Ed. Note: Head here to find our complete coverage of Coachella 2022.
If you aren’t familiar with Josh Freese’s prolific career, ask the following question: What do Sting, DEVO, The Offspring, The Vandals, Nine Inch Nails, 100 gecs, and Danny Elfman have in common? They’ve all recorded, written, or toured with Josh Freese behind the drum kit at some point in their lengthy careers. If “drummer for the stars” is any metric of Freese’s success, then he’s one of the most successful drummers of all time.
Last weekend at Coachella, Freese had quite the engagement on Saturday — performing with hyperpop icons 100 gecs around 6:00 p.m., and then again with composer and frontman Danny Elfman at 9:00 p.m. Such a hectic performance schedule is nothing new for Freese, who proudly takes on as much as he can as a touring and studio drummer. “It’s part of my workaholic ‘try to do it all’ ethic that I have with playing music,” says Freese.
Luckily for Freese, this is far from the first time — nor the last time — he will play Coachella. “This is my sixth or seventh Coachella, all with different bands,” says Freese. He goes on to mention that Paul Tollett, the founder of Goldenvoice and the leading mind behind the festival, once reminded him of his Coachella legacy in person. “A couple of years back, I ran into him, and he said, ‘I think you’ve played with more acts at Coachella than any other musician.’ I think he’s right.”
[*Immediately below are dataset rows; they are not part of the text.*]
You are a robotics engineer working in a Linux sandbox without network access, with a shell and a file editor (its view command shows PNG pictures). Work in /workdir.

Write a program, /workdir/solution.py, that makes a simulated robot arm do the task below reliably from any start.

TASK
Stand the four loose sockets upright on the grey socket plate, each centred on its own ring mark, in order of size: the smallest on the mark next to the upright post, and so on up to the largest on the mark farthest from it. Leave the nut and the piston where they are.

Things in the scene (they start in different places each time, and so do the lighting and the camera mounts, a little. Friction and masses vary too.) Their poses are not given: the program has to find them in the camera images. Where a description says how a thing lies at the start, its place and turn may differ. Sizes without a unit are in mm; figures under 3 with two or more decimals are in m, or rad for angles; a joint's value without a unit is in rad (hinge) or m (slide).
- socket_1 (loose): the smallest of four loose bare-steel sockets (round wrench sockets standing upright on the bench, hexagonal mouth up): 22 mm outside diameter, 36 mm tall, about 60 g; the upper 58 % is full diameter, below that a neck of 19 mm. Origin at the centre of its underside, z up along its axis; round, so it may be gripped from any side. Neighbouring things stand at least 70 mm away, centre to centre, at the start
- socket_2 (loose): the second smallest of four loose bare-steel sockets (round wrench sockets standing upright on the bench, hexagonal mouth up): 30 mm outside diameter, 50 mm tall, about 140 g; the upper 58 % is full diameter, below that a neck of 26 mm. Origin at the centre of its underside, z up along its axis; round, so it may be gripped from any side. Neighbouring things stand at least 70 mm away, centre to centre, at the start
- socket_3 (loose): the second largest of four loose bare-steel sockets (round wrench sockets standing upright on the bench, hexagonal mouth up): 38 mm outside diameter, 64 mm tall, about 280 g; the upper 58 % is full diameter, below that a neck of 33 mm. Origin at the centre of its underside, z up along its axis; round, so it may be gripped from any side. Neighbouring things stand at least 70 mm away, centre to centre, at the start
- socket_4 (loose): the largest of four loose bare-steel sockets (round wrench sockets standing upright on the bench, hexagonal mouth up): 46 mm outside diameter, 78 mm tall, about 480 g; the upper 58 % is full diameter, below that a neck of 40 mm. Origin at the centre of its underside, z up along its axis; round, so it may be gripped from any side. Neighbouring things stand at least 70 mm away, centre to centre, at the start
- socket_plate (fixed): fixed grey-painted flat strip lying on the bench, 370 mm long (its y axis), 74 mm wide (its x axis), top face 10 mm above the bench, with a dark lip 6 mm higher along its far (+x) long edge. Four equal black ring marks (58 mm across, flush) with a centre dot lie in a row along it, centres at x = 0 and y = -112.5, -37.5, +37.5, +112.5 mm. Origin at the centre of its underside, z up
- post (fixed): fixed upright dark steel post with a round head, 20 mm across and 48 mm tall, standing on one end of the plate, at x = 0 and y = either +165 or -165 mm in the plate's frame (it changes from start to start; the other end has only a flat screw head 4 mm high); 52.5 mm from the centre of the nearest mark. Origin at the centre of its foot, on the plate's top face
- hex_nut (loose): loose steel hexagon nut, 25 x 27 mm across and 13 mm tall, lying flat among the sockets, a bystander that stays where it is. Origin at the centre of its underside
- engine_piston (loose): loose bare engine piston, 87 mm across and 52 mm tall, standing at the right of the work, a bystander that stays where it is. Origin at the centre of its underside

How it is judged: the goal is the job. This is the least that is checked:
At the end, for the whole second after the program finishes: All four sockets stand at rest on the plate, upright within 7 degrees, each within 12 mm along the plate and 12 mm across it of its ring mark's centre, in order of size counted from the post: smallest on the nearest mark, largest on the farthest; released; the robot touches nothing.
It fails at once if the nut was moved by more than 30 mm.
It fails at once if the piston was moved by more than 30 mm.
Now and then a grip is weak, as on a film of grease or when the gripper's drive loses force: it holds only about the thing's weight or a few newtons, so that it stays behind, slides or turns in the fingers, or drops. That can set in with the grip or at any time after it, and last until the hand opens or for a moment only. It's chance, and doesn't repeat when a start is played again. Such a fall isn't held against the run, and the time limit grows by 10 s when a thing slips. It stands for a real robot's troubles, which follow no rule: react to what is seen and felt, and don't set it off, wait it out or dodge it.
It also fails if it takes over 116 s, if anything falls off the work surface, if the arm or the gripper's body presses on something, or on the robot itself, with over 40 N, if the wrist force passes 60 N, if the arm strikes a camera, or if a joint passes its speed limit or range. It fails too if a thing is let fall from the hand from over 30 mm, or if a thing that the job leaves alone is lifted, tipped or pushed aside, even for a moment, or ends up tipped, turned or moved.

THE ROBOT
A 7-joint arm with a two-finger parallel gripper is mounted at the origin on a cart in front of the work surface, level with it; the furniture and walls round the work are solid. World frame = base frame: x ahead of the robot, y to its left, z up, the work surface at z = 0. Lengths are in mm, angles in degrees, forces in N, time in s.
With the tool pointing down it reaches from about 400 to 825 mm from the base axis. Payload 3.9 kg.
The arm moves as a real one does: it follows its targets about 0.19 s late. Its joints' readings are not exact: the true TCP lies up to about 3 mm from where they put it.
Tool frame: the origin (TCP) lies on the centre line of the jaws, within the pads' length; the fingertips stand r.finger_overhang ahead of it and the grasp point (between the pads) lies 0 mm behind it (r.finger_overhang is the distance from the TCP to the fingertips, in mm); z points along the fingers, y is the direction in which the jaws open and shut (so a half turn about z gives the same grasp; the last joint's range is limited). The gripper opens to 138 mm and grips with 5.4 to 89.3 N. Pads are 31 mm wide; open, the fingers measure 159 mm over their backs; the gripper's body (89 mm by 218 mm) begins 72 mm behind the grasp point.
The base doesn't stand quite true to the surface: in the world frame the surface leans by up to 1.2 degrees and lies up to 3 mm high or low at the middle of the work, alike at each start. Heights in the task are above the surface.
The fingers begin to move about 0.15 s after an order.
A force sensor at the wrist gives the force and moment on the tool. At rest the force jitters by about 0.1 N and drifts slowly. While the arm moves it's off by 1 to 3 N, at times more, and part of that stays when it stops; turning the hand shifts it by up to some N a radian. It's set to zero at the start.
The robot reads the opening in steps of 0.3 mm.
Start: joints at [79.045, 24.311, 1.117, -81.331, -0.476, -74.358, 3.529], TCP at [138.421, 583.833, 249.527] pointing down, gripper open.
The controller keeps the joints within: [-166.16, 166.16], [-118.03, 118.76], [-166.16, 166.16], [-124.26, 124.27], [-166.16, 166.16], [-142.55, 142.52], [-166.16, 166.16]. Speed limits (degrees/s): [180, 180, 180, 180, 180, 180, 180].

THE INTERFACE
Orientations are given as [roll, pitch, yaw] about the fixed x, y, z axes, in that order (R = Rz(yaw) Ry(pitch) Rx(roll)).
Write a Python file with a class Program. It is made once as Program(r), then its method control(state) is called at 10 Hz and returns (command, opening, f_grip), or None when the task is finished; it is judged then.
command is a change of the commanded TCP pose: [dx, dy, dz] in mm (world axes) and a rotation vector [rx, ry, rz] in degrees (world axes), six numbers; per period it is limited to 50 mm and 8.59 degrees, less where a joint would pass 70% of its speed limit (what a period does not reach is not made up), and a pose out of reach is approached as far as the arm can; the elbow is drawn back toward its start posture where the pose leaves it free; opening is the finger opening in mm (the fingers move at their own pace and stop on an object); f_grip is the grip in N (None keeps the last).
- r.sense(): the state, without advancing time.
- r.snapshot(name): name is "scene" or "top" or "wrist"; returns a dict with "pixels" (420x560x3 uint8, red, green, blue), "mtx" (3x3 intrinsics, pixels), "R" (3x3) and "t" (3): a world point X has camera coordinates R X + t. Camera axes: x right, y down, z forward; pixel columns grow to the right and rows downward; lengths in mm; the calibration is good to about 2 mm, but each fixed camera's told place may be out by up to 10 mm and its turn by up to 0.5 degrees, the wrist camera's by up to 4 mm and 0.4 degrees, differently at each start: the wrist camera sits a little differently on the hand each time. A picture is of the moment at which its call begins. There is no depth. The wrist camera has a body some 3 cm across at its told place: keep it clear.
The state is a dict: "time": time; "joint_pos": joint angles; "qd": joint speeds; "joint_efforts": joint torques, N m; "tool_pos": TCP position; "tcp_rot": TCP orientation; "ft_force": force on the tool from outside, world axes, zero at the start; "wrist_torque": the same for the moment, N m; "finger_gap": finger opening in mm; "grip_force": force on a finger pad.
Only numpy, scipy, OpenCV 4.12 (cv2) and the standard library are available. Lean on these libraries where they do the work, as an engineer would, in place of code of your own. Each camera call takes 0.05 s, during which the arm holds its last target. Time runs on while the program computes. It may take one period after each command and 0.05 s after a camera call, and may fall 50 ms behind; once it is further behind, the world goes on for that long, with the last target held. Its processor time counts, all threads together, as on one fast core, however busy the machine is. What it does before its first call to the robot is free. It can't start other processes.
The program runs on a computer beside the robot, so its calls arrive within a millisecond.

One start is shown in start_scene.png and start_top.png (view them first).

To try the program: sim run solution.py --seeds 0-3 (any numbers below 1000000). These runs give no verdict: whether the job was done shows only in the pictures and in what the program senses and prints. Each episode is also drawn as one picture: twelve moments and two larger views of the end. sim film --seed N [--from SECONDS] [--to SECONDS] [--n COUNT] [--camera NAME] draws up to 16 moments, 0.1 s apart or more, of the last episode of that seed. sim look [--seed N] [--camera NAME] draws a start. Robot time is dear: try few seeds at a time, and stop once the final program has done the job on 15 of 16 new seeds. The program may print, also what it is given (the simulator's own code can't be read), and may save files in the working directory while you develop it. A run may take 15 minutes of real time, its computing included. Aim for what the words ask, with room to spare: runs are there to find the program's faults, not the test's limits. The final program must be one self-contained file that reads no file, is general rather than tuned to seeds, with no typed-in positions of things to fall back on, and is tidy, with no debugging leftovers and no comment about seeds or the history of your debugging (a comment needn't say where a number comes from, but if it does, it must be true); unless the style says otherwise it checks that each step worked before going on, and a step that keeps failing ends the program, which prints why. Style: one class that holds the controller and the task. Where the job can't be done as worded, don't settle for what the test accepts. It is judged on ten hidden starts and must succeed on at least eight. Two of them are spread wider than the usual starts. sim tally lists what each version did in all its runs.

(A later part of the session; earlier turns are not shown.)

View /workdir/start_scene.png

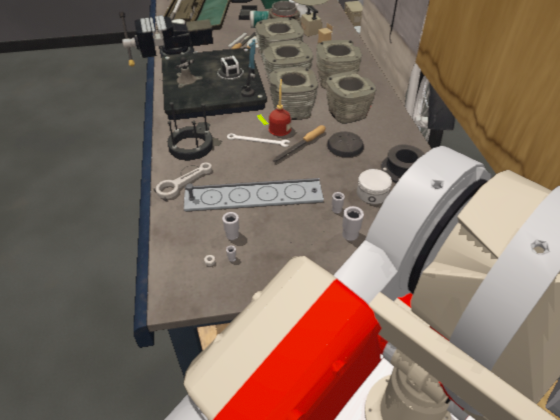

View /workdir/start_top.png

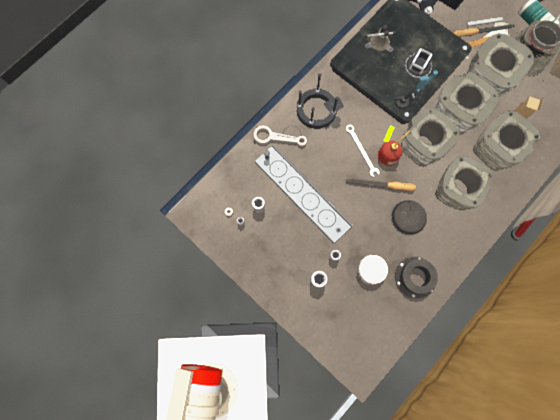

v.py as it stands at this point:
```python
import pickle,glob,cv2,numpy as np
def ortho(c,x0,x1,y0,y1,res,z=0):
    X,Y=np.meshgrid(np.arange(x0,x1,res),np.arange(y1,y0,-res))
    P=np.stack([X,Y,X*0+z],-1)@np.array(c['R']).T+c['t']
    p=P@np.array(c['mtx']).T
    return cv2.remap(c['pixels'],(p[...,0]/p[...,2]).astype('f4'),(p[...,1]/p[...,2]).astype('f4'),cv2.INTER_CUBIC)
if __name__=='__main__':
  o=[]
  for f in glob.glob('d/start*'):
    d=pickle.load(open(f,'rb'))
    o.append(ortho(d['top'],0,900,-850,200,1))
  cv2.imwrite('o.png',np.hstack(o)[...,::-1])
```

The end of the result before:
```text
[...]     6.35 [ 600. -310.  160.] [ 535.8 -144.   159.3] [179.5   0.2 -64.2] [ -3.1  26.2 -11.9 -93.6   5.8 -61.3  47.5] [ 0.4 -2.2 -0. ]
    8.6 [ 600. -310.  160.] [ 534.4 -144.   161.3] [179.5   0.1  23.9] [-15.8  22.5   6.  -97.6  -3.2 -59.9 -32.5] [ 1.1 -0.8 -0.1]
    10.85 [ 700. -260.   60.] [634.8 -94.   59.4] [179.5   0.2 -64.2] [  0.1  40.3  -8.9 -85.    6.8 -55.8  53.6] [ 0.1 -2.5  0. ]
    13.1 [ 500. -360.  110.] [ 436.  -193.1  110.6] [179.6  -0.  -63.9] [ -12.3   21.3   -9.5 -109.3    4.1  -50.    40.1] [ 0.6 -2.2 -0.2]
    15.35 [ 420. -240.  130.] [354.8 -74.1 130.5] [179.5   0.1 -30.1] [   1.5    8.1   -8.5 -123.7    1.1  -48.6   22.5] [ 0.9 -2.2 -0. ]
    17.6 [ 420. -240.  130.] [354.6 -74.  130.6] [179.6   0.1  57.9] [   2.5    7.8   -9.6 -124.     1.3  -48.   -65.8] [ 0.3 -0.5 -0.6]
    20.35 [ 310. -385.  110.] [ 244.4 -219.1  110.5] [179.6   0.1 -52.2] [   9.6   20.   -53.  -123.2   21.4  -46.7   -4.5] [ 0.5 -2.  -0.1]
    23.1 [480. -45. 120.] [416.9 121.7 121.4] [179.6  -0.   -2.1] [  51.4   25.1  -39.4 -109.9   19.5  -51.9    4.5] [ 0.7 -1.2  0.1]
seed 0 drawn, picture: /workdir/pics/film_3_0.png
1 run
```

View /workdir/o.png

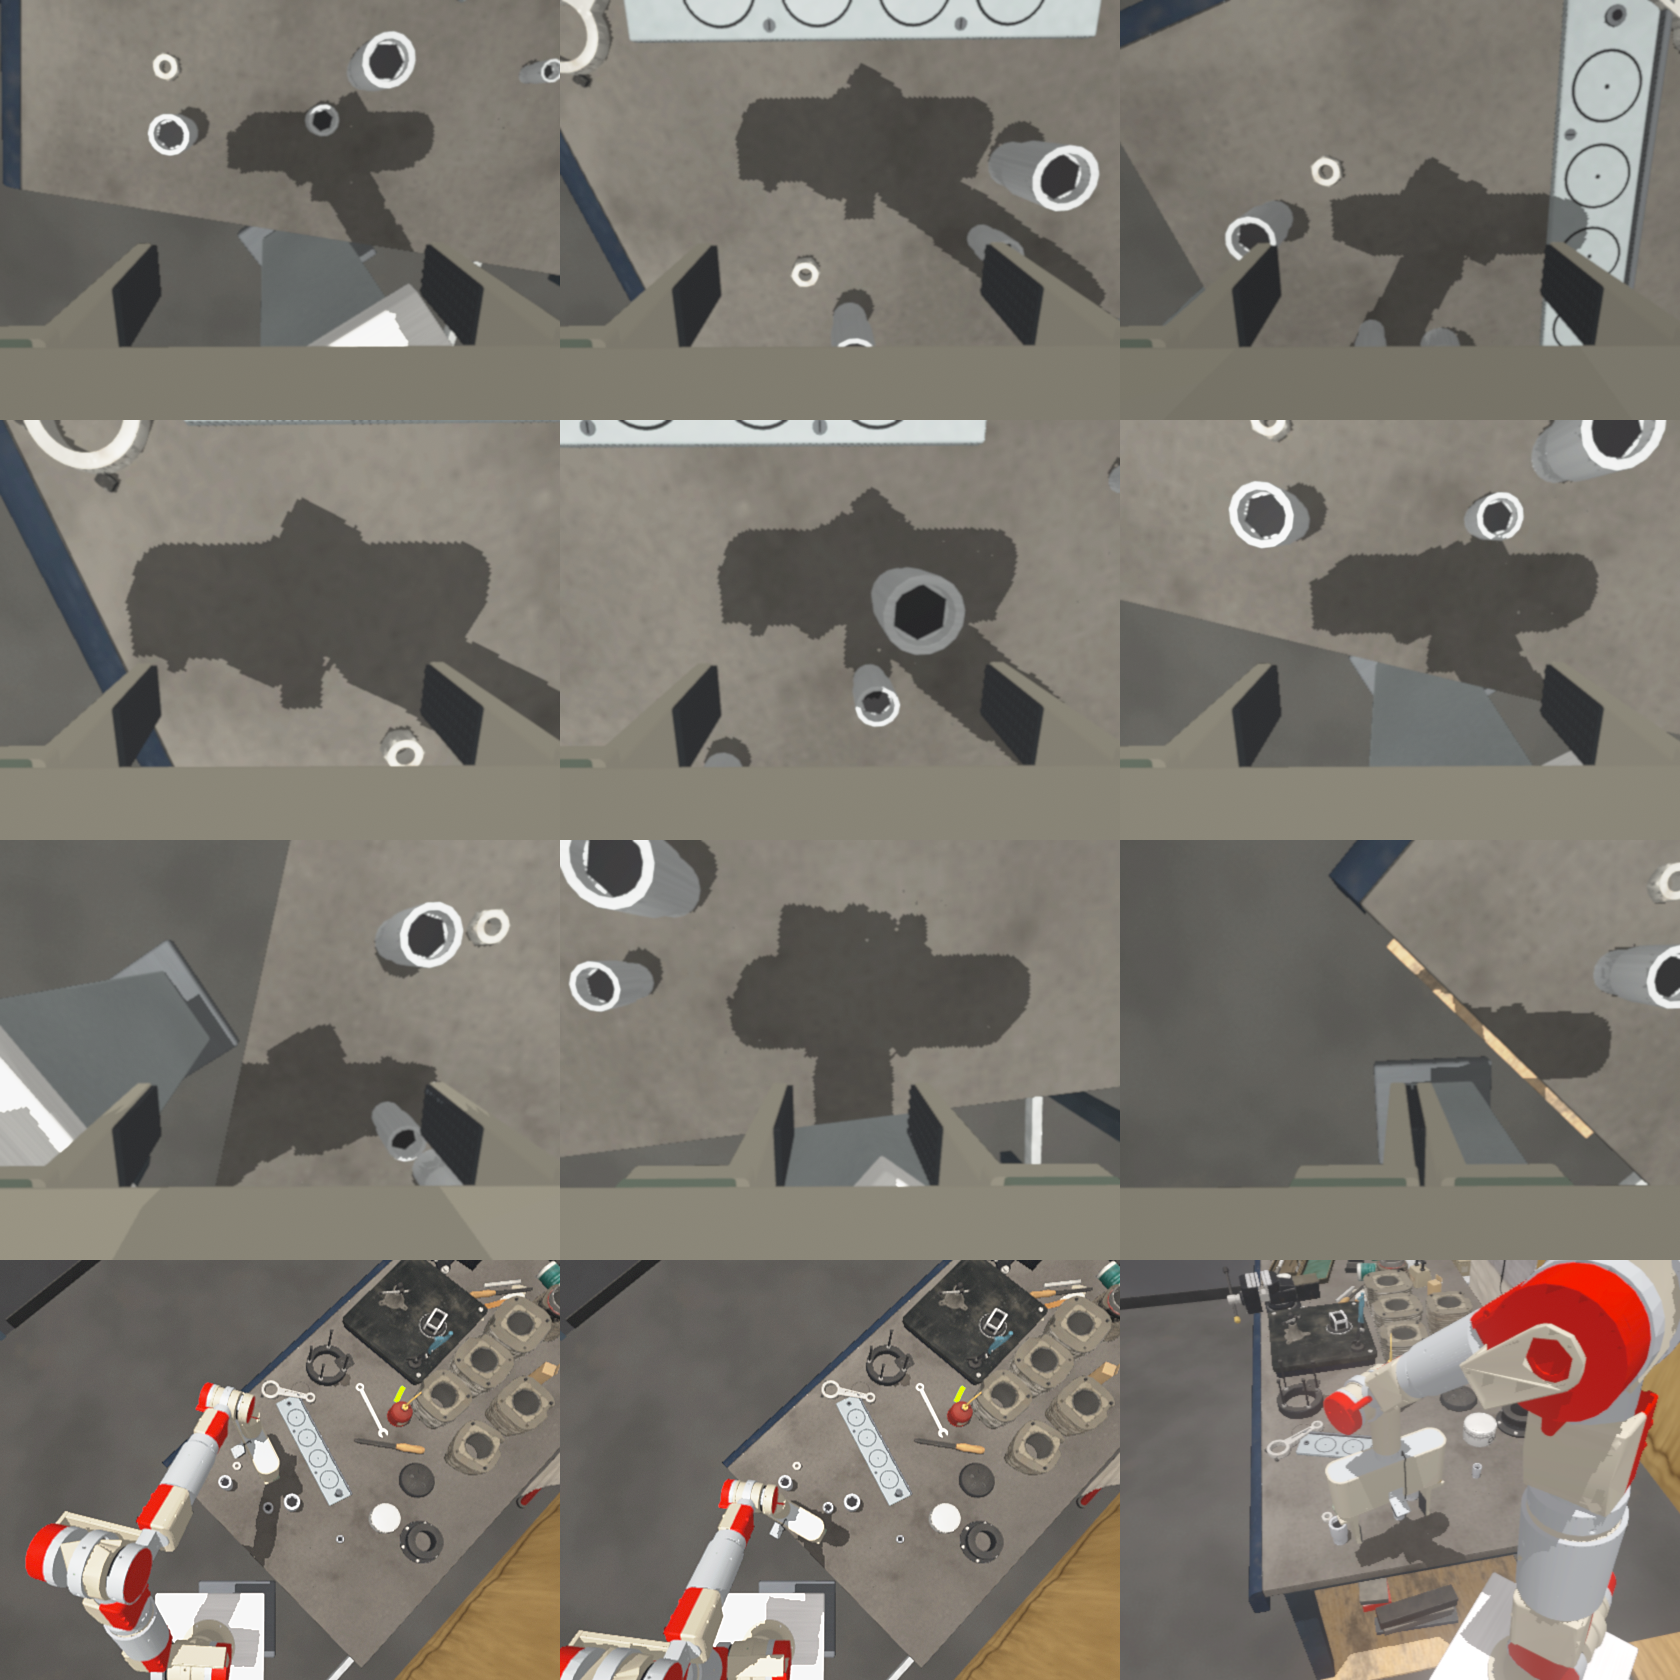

Indeed, Freese has stories galore, and when we chat on the phone, he’s eager to share his enthusiasm towards the festival, his performances, and the many bands he’s worked with. Freese tells me about the first time he played Coachella, which, coincidentally, was with the first band to play the festival, period: Maynard James Keenan’s A Perfect Circle. They played around noon to a nearly empty main stage, and according to Freese, the “lawnmowers were still going, people were drinking coffee, and Maynard was reading the lyrics off a sheet of paper.”
As for the festival itself, Freese praises Goldenvoice and Paul Tollett for always seeking to improve the experience. “Paul is such a smart guy, and he’s so thorough,” he says, “he’s always looking around and going, OK, here’s what I don’t want to do.” And according to Freese, from the first years of Coachella to now, it’s only gotten better: “I think he’s probably a good observer of just wanting to make things better and more comfortable for the concert goers and for the festival, because it’s a lot to be out there, you know, all day long.”
Though the 100 gecs collaboration was a bit newer in the mix, Freese had been preparing for the Danny Elfman set for a very long time. “The Elfman thing was very, very intense and a lot of work. It started over two years ago. We were rehearsing in early 2020 for Coachella 2020,” he recalls. “As we were in the studio, when it came early March, everything started slowly shutting down, and we didn’t know the magnitude of what was about to happen. We were like, ‘Oh, schools are shutting down in Seattle! That must suck.'”
Of course, the first major wave of COVID derailed Elfman and Freese’s plans, but the uncertainty ended up being a catalyst for Elfman: “When Coachella 2020 was postponed and everyone limped back to their perspective homes, Danny was really inspired and went from having these two songs we were going to premiere to him going, ‘I’m going to write a bunch of stuff,’ and that’s how his album came to be.”
Freese then worked heavily on Elfman’s new album, Big Mess, which was recorded throughout the last few years as they waited for his career-spanning Coachella set. “Normally, we wouldn’t have been able to make a record… he’s the world’s busiest film composer,” Freese says. “But when all of his films went away and all of my touring went away, we realized we had so much time.”